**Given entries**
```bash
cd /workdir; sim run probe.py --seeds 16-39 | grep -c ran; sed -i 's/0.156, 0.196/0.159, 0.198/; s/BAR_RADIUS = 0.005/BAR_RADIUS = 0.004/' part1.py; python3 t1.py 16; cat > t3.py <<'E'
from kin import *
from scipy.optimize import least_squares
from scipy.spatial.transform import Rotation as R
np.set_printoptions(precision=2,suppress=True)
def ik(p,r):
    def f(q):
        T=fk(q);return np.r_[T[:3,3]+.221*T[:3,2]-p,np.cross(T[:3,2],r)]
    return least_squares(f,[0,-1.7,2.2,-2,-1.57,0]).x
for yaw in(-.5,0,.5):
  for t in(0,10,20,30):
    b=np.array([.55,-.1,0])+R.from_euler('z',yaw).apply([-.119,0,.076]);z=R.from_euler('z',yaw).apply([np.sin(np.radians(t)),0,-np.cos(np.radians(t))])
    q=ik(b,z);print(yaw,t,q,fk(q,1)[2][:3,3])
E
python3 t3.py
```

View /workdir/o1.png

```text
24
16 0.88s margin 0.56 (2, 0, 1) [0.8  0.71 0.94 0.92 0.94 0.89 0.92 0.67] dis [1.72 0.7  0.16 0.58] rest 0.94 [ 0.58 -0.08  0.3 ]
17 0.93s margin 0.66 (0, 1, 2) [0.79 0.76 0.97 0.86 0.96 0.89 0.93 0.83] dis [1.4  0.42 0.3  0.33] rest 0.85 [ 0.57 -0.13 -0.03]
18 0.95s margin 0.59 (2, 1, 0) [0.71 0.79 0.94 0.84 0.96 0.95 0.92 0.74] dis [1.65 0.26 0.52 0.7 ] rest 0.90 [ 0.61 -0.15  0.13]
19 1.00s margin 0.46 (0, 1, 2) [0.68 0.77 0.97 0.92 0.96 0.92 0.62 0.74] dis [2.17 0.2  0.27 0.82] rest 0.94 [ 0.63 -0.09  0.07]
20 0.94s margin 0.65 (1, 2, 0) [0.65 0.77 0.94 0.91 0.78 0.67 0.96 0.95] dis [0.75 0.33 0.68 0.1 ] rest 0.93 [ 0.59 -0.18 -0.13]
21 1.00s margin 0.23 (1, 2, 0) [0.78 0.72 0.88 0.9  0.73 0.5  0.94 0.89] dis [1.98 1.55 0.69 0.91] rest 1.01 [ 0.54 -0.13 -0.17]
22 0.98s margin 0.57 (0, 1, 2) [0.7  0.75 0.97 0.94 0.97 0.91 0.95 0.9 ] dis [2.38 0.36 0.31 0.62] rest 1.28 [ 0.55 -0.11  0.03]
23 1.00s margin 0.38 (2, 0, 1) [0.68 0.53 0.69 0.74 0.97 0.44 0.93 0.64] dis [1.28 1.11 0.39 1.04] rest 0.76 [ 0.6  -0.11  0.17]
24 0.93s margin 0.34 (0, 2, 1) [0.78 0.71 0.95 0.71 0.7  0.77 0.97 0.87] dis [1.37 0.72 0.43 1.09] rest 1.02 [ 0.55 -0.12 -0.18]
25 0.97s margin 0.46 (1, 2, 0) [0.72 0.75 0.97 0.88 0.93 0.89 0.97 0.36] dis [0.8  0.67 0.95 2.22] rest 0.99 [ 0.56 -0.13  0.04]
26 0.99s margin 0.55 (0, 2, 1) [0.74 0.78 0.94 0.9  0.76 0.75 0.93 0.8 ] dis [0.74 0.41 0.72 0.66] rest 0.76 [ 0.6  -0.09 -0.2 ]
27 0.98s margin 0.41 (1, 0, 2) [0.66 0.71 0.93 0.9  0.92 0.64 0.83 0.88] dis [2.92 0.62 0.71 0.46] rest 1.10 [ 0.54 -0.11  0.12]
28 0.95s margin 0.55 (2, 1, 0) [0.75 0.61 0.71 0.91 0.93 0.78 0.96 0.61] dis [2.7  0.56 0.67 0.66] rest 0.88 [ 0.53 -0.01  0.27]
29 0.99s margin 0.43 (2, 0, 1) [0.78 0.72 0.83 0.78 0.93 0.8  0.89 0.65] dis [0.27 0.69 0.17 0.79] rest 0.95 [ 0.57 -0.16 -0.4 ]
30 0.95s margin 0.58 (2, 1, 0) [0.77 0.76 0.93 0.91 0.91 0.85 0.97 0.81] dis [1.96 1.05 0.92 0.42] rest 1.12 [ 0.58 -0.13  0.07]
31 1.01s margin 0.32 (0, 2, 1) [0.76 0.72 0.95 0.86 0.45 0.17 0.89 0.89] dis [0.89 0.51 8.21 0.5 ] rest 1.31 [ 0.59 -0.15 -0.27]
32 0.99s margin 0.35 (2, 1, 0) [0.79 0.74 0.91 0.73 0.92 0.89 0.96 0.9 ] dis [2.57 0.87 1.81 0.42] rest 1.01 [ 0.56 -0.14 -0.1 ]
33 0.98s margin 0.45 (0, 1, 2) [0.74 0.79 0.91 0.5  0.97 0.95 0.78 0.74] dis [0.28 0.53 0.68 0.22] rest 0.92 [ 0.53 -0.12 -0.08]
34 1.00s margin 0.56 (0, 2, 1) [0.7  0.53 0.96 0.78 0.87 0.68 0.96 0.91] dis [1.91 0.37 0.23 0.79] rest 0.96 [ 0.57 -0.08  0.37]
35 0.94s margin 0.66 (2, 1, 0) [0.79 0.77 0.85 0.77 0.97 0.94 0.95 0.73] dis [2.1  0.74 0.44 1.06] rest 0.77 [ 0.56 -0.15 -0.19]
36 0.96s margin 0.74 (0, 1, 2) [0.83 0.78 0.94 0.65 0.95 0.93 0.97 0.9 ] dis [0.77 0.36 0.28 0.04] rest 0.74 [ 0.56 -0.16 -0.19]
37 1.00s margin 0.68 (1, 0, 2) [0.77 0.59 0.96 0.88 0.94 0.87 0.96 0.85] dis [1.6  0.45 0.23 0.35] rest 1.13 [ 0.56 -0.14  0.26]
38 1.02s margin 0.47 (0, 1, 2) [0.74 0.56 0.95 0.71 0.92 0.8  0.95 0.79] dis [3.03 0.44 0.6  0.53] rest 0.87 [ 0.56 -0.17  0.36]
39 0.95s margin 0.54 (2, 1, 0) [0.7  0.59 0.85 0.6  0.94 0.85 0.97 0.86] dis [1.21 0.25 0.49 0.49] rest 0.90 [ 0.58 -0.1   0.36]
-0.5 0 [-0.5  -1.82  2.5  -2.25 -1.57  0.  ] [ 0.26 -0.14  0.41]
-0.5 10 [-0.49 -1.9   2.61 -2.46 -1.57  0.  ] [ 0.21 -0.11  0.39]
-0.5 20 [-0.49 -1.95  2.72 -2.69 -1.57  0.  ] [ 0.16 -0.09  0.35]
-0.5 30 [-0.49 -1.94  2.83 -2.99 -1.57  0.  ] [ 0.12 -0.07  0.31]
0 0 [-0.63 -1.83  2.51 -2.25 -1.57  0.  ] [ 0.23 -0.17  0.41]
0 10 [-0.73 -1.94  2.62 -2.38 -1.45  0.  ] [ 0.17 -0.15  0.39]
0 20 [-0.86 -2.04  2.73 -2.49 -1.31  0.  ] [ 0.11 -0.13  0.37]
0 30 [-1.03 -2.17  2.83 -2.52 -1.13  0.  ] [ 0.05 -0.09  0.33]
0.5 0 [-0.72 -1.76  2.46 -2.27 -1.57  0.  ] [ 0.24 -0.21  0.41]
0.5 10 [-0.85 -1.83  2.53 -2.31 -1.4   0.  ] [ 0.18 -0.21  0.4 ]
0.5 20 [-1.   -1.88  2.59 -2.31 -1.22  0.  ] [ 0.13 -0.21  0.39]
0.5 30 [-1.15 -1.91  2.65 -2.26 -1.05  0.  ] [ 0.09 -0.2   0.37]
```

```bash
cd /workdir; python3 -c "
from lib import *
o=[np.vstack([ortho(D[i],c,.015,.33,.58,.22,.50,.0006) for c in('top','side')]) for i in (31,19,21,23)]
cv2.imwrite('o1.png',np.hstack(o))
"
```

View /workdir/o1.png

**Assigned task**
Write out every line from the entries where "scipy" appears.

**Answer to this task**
from scipy.optimize import least_squares
from scipy.spatial.transform import Rotation as R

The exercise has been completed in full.